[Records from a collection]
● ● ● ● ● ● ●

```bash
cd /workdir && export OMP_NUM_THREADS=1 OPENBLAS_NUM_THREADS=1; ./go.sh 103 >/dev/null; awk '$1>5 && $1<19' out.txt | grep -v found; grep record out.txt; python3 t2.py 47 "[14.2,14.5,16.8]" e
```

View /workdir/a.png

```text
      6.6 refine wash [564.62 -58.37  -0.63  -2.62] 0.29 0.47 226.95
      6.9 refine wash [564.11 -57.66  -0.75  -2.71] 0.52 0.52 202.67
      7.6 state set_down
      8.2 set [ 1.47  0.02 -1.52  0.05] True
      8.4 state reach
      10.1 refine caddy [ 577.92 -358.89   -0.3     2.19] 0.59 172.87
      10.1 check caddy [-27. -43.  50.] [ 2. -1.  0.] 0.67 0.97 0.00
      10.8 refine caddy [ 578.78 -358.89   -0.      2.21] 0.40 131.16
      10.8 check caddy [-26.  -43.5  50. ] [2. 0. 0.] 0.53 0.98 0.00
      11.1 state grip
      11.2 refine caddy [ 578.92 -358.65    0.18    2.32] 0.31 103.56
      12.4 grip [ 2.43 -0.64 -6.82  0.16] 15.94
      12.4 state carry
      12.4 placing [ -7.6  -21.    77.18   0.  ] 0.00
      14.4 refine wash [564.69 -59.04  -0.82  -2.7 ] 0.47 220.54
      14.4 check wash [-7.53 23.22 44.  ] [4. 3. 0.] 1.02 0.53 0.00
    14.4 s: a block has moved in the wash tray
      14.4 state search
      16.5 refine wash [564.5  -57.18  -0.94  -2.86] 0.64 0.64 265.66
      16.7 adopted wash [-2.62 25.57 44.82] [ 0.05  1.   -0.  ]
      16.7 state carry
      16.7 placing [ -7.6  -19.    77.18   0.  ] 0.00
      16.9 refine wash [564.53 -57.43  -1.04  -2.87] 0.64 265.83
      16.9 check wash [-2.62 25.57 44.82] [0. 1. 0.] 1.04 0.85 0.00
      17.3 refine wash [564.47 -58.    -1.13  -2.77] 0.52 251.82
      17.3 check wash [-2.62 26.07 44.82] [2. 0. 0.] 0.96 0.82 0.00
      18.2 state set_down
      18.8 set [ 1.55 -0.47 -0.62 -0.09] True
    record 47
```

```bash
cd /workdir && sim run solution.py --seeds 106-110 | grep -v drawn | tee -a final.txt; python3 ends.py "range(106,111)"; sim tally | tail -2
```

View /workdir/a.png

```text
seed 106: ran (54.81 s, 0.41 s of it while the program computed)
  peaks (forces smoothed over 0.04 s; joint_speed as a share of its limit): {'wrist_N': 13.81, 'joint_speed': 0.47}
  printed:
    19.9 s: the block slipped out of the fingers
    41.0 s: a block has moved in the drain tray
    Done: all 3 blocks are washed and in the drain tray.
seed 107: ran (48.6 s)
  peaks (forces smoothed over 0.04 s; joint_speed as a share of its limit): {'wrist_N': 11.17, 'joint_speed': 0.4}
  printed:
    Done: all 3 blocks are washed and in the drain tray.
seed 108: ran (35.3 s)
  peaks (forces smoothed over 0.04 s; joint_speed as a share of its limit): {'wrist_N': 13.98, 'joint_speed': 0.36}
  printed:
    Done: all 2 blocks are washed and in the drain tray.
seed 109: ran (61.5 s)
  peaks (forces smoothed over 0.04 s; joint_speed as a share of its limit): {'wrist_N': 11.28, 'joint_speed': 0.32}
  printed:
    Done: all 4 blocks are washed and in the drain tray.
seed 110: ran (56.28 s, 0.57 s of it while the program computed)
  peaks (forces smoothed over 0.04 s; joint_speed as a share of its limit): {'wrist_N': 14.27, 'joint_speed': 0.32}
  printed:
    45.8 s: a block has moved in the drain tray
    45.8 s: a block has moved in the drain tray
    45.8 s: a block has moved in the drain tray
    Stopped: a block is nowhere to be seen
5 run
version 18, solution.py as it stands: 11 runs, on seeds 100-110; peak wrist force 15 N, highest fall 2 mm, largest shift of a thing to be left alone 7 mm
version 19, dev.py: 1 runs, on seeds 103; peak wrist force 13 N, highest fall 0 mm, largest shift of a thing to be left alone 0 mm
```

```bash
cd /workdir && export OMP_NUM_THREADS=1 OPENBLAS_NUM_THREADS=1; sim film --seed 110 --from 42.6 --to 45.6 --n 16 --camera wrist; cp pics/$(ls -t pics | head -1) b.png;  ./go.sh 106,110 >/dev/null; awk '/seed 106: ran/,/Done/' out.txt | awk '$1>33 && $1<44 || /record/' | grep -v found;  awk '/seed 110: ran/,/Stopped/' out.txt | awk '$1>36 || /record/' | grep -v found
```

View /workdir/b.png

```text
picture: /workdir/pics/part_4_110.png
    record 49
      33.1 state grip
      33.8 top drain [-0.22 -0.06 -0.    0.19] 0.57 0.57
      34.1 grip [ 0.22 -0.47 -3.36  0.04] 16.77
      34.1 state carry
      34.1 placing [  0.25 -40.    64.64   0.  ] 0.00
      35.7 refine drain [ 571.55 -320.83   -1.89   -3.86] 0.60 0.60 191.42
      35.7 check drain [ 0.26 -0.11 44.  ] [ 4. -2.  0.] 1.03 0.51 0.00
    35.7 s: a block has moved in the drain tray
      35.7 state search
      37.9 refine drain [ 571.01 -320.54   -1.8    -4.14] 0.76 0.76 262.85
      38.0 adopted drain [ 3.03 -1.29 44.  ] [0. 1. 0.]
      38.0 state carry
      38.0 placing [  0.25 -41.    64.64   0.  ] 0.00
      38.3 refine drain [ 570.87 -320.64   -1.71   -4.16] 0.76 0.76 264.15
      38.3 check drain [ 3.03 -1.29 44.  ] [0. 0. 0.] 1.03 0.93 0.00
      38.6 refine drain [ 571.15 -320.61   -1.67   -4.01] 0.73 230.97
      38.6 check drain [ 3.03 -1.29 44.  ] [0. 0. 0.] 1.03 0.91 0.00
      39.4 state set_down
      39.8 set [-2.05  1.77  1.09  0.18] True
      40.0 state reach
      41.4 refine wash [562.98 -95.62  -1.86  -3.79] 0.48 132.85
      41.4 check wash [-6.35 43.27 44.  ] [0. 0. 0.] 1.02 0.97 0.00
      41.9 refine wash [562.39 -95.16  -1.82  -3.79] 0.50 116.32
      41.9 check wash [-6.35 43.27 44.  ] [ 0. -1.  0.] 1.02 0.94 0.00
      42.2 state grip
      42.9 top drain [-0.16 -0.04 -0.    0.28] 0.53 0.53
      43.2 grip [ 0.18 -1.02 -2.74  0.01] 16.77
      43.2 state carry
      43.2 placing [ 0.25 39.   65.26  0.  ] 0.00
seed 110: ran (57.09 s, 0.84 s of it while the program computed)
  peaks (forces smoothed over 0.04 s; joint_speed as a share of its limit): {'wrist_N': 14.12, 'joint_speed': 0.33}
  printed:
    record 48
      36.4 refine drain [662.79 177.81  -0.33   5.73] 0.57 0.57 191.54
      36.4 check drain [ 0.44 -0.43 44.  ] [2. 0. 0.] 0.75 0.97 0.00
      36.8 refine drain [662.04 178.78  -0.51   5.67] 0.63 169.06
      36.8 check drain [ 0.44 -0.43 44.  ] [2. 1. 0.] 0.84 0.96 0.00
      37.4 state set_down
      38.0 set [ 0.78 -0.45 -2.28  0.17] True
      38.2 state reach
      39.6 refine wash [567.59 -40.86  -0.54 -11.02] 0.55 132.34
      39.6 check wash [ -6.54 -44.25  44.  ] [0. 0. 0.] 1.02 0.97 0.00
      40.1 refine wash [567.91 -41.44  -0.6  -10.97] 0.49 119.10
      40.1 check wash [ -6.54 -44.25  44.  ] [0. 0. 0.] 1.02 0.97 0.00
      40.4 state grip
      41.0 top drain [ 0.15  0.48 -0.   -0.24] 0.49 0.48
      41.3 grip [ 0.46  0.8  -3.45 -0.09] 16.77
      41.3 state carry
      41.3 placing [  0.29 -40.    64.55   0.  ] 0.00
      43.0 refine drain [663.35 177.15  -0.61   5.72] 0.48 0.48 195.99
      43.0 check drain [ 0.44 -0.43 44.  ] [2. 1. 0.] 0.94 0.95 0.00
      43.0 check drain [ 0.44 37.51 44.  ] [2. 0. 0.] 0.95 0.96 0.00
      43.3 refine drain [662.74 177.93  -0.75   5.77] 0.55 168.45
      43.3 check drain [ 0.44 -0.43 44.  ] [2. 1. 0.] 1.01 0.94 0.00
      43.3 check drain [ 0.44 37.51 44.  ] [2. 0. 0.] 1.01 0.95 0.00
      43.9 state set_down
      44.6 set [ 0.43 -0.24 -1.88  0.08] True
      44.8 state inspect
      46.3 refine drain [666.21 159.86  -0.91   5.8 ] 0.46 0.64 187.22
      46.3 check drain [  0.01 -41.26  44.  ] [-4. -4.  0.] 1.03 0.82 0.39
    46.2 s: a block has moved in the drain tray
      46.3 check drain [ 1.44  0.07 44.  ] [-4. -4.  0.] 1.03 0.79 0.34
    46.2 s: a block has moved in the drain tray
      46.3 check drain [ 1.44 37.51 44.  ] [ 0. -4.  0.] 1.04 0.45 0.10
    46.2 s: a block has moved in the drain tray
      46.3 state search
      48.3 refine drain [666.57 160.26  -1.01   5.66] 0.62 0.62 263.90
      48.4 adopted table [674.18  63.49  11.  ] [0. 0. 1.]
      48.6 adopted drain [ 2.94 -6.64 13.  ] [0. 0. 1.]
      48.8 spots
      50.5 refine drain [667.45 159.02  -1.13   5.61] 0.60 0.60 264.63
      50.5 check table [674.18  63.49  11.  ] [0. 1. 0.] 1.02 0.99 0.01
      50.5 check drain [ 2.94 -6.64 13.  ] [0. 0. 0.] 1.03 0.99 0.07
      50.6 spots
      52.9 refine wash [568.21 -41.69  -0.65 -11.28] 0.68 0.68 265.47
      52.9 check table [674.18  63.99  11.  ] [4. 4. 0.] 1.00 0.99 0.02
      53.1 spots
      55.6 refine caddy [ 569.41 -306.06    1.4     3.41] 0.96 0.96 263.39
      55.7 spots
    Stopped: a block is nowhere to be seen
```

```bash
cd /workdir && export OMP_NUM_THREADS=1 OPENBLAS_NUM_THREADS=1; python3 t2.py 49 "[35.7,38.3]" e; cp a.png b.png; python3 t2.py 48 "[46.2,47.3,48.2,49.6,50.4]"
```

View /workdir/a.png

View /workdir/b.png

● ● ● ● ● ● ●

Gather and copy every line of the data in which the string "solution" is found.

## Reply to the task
cd /workdir && sim run solution.py --seeds 106-110 | grep -v drawn | tee -a final.txt; python3 ends.py "range(106,111)"; sim tally | tail -2
version 18, solution.py as it stands: 11 runs, on seeds 100-110; peak wrist force 15 N, highest fall 2 mm, largest shift of a thing to be left alone 7 mm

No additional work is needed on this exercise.